Easy pictograms using R

I have been amazed for a while that there is no major stats software offering pictograms. You know the sort of classic infographic I mean:

Isotype’s classic design

Well, I have been working on an R function to help with this. It’s at Github here and below. Here’s an example:

man<-readPNG("man.png")

pictogram(icon=man,
n=c(12,35,52),
grouplabels=c("dudes","chaps","lads"))

same_icons

Simple, huh? You can also have more than one icon, although it’s up to you to keep them a sensible height:width ratio or ‘aspect’ to avoid distorting impressions.

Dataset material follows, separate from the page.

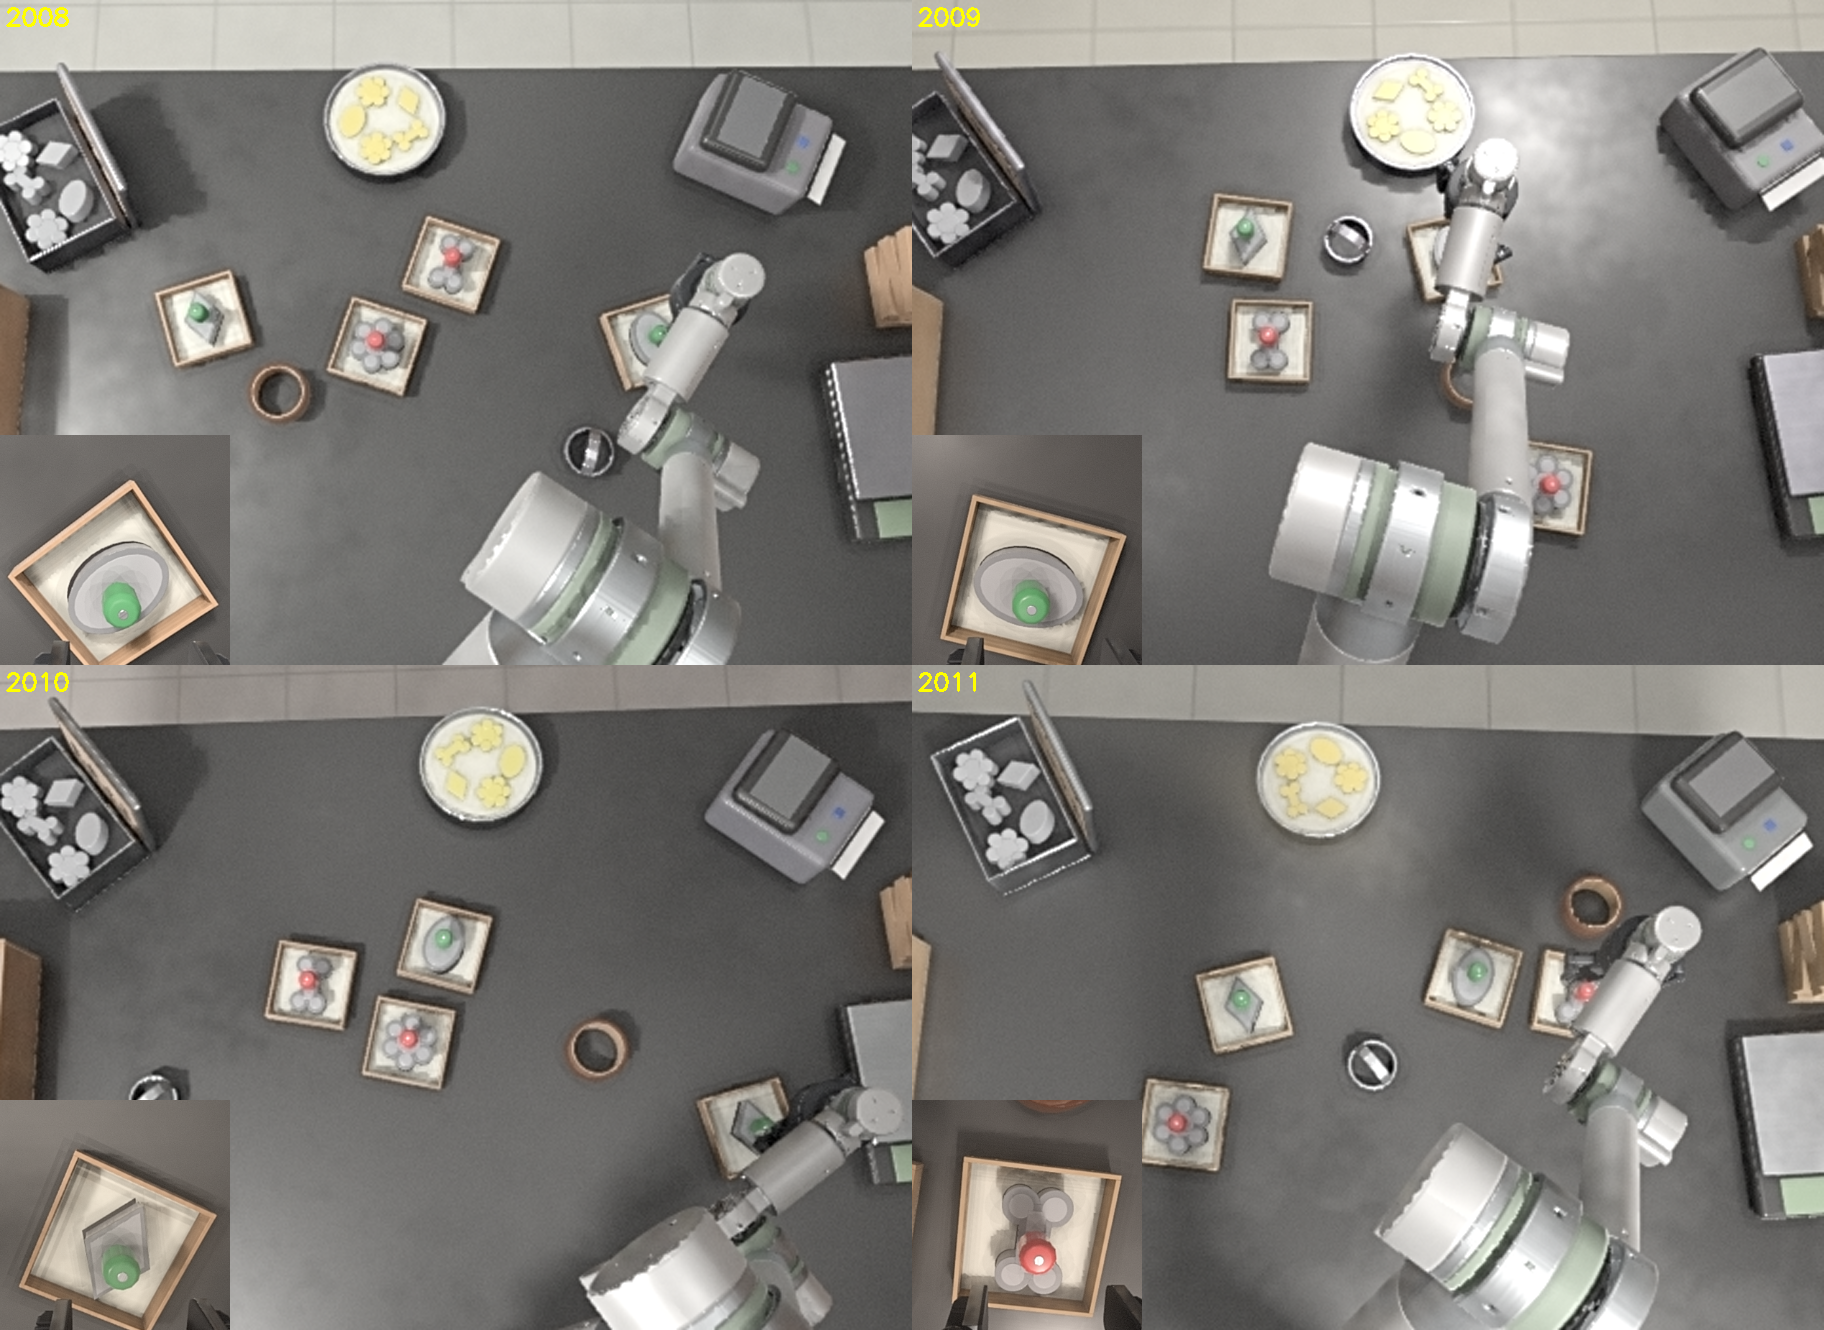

pictogram(icon=list(man,holly,monster),
n=c(12,35,52),
grouplabels=c("men","holly","monsters"))

different_aspects

Edit 30 July 2013: Thank you to Paul Murrell, who wrote to tell me that you can do the same thing with vector images rather than raster using the grImport package and its function grid.symbols(). The advantage of vector images is that they don’t get pixellated and grainy as you zoom in on them.

Also, if you want to know more about how R handles raster images, you should check out Paul’s R Journal article from 2011.

Suggestions? e-mail me or better still, pull them on Github. Happy pictogramming!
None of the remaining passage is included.